To make clear: Worksite enforcement actions, such as that which occurred at CVE Technology Group Inc. are a critical component of our nation's immigration-enforcement efforts. As Krikorian has correctly stated, however: "Only by making E-Verify a universal part of the hiring process can we even begin to claim to be serious about enforcement." And, in the president's October 2017 "Immigration Policy Priorities", he stated that he would require E-Verify. But he hasn't done so yet.

In a December 2018 post, I explained how the president could do so through executive action. Tucker Carlson specifically asked Homeland Security Secretary Kirstjen Nielsen about taking this action during her appearance on his program on April 3, 2019, but she sidestepped the issue, making it clear, as Fox News has reported, that "everything was being considered."

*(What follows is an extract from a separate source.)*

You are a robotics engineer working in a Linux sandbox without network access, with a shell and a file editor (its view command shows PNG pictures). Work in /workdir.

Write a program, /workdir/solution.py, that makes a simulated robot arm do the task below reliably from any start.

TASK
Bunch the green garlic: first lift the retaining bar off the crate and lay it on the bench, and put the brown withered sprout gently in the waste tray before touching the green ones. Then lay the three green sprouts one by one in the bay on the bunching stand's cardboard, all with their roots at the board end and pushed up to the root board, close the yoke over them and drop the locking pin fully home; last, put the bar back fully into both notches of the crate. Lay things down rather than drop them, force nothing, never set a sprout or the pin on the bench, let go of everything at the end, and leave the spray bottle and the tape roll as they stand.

Respectfully, it is time for the president to at least make the threat that he will mandate E-Verify. This will likely result in a hue and cry from proponents of cheap labor in the American economy, but then many of the president's threats do, and that hasn't stopped him yet.

This is not simply an immigration issue. If employers can hire illegal workers with virtual impunity, the wages and working conditions of Americans (both citizens and immigrants lawfully present in the United States), and especially the most disadvantaged Americans are adversely affected. Immigrants unlawfully present in the United States lack the bargaining power to demand higher wages, or to insist on the same level of safety in the workplace, that a worker with the full rights of a citizen or lawful immigrant and would have.

The Center is often described as "hard-line" on immigration. Recognizing that there's no fairness in this world, this is still an unfair characterization, unless those who insist on the enforcement of any other law of the United States are similarly characterized as "hard-line". I, for one, strongly oppose the exploitation of any human being for any purpose, hardly a hard-line position. Such exploitation, however, is the natural result of a lack of enforcement of our worksite-enforcement laws.

HSI has demonstrated a willingness to stop such abuses. The president should follow their lead and mandate E-Verify. This would shut off the magnet, stop the abuses, and make enforcement of all of our immigration laws, including those involving border security and the overstaying of immigrant visas, all the easier.